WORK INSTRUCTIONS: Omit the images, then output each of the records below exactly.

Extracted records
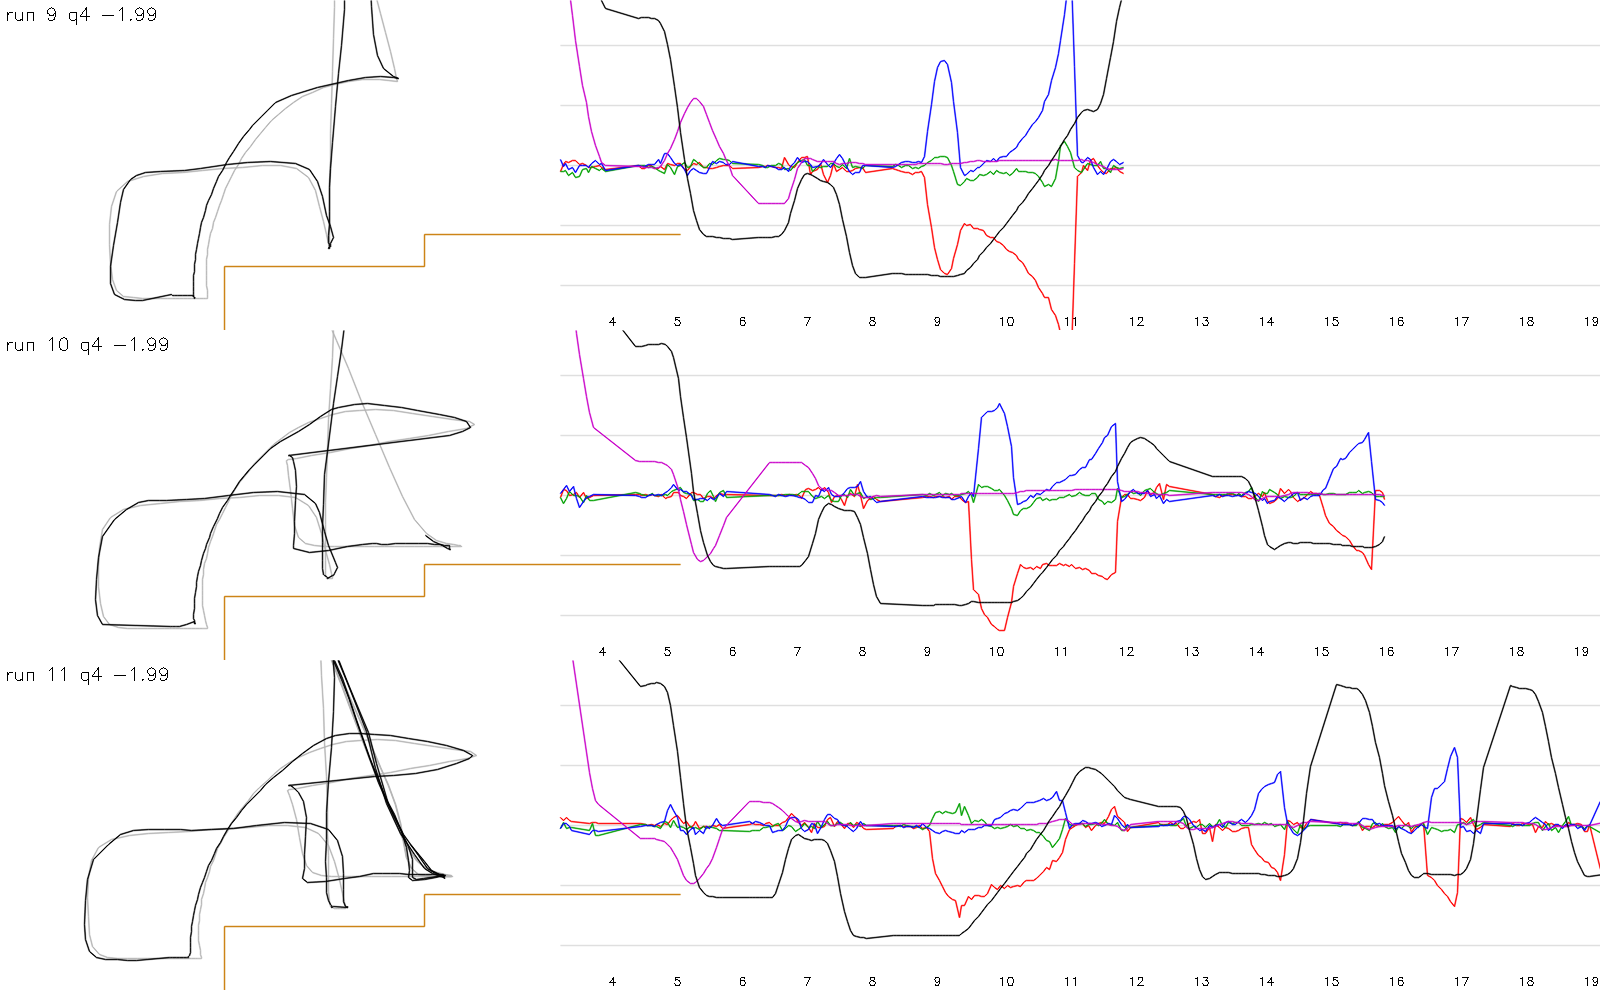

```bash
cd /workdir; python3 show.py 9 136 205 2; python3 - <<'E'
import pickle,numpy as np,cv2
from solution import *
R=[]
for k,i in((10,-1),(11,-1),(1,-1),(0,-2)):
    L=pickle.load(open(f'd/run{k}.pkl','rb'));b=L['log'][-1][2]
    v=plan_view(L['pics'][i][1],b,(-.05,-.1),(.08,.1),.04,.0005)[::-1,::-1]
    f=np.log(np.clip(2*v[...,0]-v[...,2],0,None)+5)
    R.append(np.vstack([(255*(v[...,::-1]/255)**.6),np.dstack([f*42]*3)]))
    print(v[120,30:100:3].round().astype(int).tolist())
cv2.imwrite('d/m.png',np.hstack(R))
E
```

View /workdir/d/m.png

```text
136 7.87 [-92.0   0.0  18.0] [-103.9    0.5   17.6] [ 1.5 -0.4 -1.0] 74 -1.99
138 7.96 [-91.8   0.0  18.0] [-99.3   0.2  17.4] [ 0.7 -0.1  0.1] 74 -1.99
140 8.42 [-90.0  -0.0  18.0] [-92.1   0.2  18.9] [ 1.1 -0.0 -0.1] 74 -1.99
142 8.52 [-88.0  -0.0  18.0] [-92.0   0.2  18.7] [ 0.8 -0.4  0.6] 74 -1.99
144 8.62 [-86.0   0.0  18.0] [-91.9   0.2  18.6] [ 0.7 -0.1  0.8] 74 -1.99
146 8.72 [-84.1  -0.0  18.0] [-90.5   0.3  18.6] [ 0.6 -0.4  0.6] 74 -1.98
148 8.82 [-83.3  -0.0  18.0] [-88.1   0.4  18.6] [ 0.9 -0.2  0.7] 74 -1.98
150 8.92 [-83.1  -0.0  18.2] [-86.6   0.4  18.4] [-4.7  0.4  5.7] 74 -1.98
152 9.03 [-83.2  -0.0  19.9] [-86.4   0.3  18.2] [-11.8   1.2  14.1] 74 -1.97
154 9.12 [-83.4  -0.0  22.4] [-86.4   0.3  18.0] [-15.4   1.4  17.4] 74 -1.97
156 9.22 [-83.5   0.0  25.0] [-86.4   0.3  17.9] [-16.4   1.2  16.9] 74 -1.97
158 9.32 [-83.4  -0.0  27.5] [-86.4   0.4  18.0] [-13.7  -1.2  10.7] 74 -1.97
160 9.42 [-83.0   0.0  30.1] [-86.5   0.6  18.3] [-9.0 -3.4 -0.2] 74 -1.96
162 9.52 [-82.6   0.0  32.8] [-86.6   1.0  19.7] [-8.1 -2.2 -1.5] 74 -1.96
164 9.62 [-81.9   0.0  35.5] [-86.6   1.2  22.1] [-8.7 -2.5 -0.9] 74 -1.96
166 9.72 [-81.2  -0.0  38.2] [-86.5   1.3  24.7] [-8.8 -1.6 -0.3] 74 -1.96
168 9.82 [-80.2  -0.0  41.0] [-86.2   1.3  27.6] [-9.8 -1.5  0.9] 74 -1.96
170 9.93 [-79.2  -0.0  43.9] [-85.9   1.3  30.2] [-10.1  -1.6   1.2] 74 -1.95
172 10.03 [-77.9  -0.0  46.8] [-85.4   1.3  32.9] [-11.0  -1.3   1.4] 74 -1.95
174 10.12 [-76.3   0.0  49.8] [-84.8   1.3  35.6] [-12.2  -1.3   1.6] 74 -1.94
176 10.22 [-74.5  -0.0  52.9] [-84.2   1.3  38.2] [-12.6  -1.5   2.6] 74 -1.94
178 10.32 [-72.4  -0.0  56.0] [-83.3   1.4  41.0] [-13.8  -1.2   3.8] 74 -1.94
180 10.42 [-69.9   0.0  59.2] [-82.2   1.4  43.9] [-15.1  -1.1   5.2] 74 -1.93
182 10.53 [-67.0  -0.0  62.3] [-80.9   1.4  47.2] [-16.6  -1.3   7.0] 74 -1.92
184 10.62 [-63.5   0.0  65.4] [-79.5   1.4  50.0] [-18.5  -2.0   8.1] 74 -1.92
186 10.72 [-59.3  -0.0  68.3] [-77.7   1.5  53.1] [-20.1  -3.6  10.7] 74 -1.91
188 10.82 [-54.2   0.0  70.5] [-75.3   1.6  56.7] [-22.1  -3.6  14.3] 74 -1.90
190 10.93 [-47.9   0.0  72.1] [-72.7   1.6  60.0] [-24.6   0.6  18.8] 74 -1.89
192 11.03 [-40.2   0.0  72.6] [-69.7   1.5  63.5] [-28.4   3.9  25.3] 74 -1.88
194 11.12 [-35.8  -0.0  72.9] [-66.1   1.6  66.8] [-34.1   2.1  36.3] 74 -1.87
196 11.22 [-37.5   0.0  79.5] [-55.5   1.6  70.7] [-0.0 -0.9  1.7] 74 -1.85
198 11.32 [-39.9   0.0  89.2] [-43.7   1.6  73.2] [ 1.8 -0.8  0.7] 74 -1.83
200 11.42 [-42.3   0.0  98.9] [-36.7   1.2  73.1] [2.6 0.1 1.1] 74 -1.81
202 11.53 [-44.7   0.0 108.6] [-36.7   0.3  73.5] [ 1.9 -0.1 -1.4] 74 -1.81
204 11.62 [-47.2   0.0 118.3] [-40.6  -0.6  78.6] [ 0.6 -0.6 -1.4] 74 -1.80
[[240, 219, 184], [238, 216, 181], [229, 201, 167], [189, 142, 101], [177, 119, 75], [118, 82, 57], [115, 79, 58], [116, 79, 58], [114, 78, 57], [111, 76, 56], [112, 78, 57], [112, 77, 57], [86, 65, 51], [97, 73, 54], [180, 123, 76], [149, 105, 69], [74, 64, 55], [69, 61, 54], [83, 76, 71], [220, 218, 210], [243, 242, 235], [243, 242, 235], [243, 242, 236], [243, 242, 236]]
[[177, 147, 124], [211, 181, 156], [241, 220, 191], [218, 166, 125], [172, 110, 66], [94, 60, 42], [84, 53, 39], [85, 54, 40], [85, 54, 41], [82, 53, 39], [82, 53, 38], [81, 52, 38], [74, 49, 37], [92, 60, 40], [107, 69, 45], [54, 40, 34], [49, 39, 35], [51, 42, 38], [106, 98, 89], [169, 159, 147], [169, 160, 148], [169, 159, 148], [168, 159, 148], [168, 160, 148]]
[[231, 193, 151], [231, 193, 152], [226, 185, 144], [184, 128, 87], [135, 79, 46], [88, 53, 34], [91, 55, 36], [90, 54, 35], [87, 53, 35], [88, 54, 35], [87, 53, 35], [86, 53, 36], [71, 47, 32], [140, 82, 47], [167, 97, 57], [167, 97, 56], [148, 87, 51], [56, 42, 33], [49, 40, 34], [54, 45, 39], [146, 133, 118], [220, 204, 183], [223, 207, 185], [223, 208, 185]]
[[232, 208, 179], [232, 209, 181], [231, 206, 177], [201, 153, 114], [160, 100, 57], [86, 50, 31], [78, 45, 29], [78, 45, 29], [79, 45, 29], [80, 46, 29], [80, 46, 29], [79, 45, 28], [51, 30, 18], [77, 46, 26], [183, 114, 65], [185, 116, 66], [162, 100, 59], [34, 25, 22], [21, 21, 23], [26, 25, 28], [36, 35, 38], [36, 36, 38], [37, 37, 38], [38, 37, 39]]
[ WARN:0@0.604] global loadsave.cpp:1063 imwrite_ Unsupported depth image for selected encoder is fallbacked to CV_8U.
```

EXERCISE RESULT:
```bash
cd /workdir; python3 show.py 9 136 205 2; python3 - <<'E'
import pickle,numpy as np,cv2
from solution import *
R=[]
for k,i in((10,-1),(11,-1),(1,-1),(0,-2)):
    L=pickle.load(open(f'd/run{k}.pkl','rb'));b=L['log'][-1][2]
    v=plan_view(L['pics'][i][1],b,(-.05,-.1),(.08,.1),.04,.0005)[::-1,::-1]
    f=np.log(np.clip(2*v[...,0]-v[...,2],0,None)+5)
    R.append(np.vstack([(255*(v[...,::-1]/255)**.6),np.dstack([f*42]*3)]))
    print(v[120,30:100:3].round().astype(int).tolist())
cv2.imwrite('d/m.png',np.hstack(R))
E
```

View /workdir/d/m.png

```text
136 7.87 [-92.0   0.0  18.0] [-103.9    0.5   17.6] [ 1.5 -0.4 -1.0] 74 -1.99
138 7.96 [-91.8   0.0  18.0] [-99.3   0.2  17.4] [ 0.7 -0.1  0.1] 74 -1.99
140 8.42 [-90.0  -0.0  18.0] [-92.1   0.2  18.9] [ 1.1 -0.0 -0.1] 74 -1.99
142 8.52 [-88.0  -0.0  18.0] [-92.0   0.2  18.7] [ 0.8 -0.4  0.6] 74 -1.99
144 8.62 [-86.0   0.0  18.0] [-91.9   0.2  18.6] [ 0.7 -0.1  0.8] 74 -1.99
146 8.72 [-84.1  -0.0  18.0] [-90.5   0.3  18.6] [ 0.6 -0.4  0.6] 74 -1.98
148 8.82 [-83.3  -0.0  18.0] [-88.1   0.4  18.6] [ 0.9 -0.2  0.7] 74 -1.98
150 8.92 [-83.1  -0.0  18.2] [-86.6   0.4  18.4] [-4.7  0.4  5.7] 74 -1.98
152 9.03 [-83.2  -0.0  19.9] [-86.4   0.3  18.2] [-11.8   1.2  14.1] 74 -1.97
154 9.12 [-83.4  -0.0  22.4] [-86.4   0.3  18.0] [-15.4   1.4  17.4] 74 -1.97
156 9.22 [-83.5   0.0  25.0] [-86.4   0.3  17.9] [-16.4   1.2  16.9] 74 -1.97
158 9.32 [-83.4  -0.0  27.5] [-86.4   0.4  18.0] [-13.7  -1.2  10.7] 74 -1.97
160 9.42 [-83.0   0.0  30.1] [-86.5   0.6  18.3] [-9.0 -3.4 -0.2] 74 -1.96
162 9.52 [-82.6   0.0  32.8] [-86.6   1.0  19.7] [-8.1 -2.2 -1.5] 74 -1.96
164 9.62 [-81.9   0.0  35.5] [-86.6   1.2  22.1] [-8.7 -2.5 -0.9] 74 -1.96
166 9.72 [-81.2  -0.0  38.2] [-86.5   1.3  24.7] [-8.8 -1.6 -0.3] 74 -1.96
168 9.82 [-80.2  -0.0  41.0] [-86.2   1.3  27.6] [-9.8 -1.5  0.9] 74 -1.96
170 9.93 [-79.2  -0.0  43.9] [-85.9   1.3  30.2] [-10.1  -1.6   1.2] 74 -1.95
172 10.03 [-77.9  -0.0  46.8] [-85.4   1.3  32.9] [-11.0  -1.3   1.4] 74 -1.95
174 10.12 [-76.3   0.0  49.8] [-84.8   1.3  35.6] [-12.2  -1.3   1.6] 74 -1.94
176 10.22 [-74.5  -0.0  52.9] [-84.2   1.3  38.2] [-12.6  -1.5   2.6] 74 -1.94
178 10.32 [-72.4  -0.0  56.0] [-83.3   1.4  41.0] [-13.8  -1.2   3.8] 74 -1.94
180 10.42 [-69.9   0.0  59.2] [-82.2   1.4  43.9] [-15.1  -1.1   5.2] 74 -1.93
182 10.53 [-67.0  -0.0  62.3] [-80.9   1.4  47.2] [-16.6  -1.3   7.0] 74 -1.92
184 10.62 [-63.5   0.0  65.4] [-79.5   1.4  50.0] [-18.5  -2.0   8.1] 74 -1.92
186 10.72 [-59.3  -0.0  68.3] [-77.7   1.5  53.1] [-20.1  -3.6  10.7] 74 -1.91
188 10.82 [-54.2   0.0  70.5] [-75.3   1.6  56.7] [-22.1  -3.6  14.3] 74 -1.90
190 10.93 [-47.9   0.0  72.1] [-72.7   1.6  60.0] [-24.6   0.6  18.8] 74 -1.89
192 11.03 [-40.2   0.0  72.6] [-69.7   1.5  63.5] [-28.4   3.9  25.3] 74 -1.88
194 11.12 [-35.8  -0.0  72.9] [-66.1   1.6  66.8] [-34.1   2.1  36.3] 74 -1.87
196 11.22 [-37.5   0.0  79.5] [-55.5   1.6  70.7] [-0.0 -0.9  1.7] 74 -1.85
198 11.32 [-39.9   0.0  89.2] [-43.7   1.6  73.2] [ 1.8 -0.8  0.7] 74 -1.83
200 11.42 [-42.3   0.0  98.9] [-36.7   1.2  73.1] [2.6 0.1 1.1] 74 -1.81
202 11.53 [-44.7   0.0 108.6] [-36.7   0.3  73.5] [ 1.9 -0.1 -1.4] 74 -1.81
204 11.62 [-47.2   0.0 118.3] [-40.6  -0.6  78.6] [ 0.6 -0.6 -1.4] 74 -1.80
[[240, 219, 184], [238, 216, 181], [229, 201, 167], [189, 142, 101], [177, 119, 75], [118, 82, 57], [115, 79, 58], [116, 79, 58], [114, 78, 57], [111, 76, 56], [112, 78, 57], [112, 77, 57], [86, 65, 51], [97, 73, 54], [180, 123, 76], [149, 105, 69], [74, 64, 55], [69, 61, 54], [83, 76, 71], [220, 218, 210], [243, 242, 235], [243, 242, 235], [243, 242, 236], [243, 242, 236]]
[[177, 147, 124], [211, 181, 156], [241, 220, 191], [218, 166, 125], [172, 110, 66], [94, 60, 42], [84, 53, 39], [85, 54, 40], [85, 54, 41], [82, 53, 39], [82, 53, 38], [81, 52, 38], [74, 49, 37], [92, 60, 40], [107, 69, 45], [54, 40, 34], [49, 39, 35], [51, 42, 38], [106, 98, 89], [169, 159, 147], [169, 160, 148], [169, 159, 148], [168, 159, 148], [168, 160, 148]]
[[231, 193, 151], [231, 193, 152], [226, 185, 144], [184, 128, 87], [135, 79, 46], [88, 53, 34], [91, 55, 36], [90, 54, 35], [87, 53, 35], [88, 54, 35], [87, 53, 35], [86, 53, 36], [71, 47, 32], [140, 82, 47], [167, 97, 57], [167, 97, 56], [148, 87, 51], [56, 42, 33], [49, 40, 34], [54, 45, 39], [146, 133, 118], [220, 204, 183], [223, 207, 185], [223, 208, 185]]
[[232, 208, 179], [232, 209, 181], [231, 206, 177], [201, 153, 114], [160, 100, 57], [86, 50, 31], [78, 45, 29], [78, 45, 29], [79, 45, 29], [80, 46, 29], [80, 46, 29], [79, 45, 28], [51, 30, 18], [77, 46, 26], [183, 114, 65], [185, 116, 66], [162, 100, 59], [34, 25, 22], [21, 21, 23], [26, 25, 28], [36, 35, 38], [36, 36, 38], [37, 37, 38], [38, 37, 39]]
[ WARN:0@0.604] global loadsave.cpp:1063 imwrite_ Unsupported depth image for selected encoder is fallbacked to CV_8U.
```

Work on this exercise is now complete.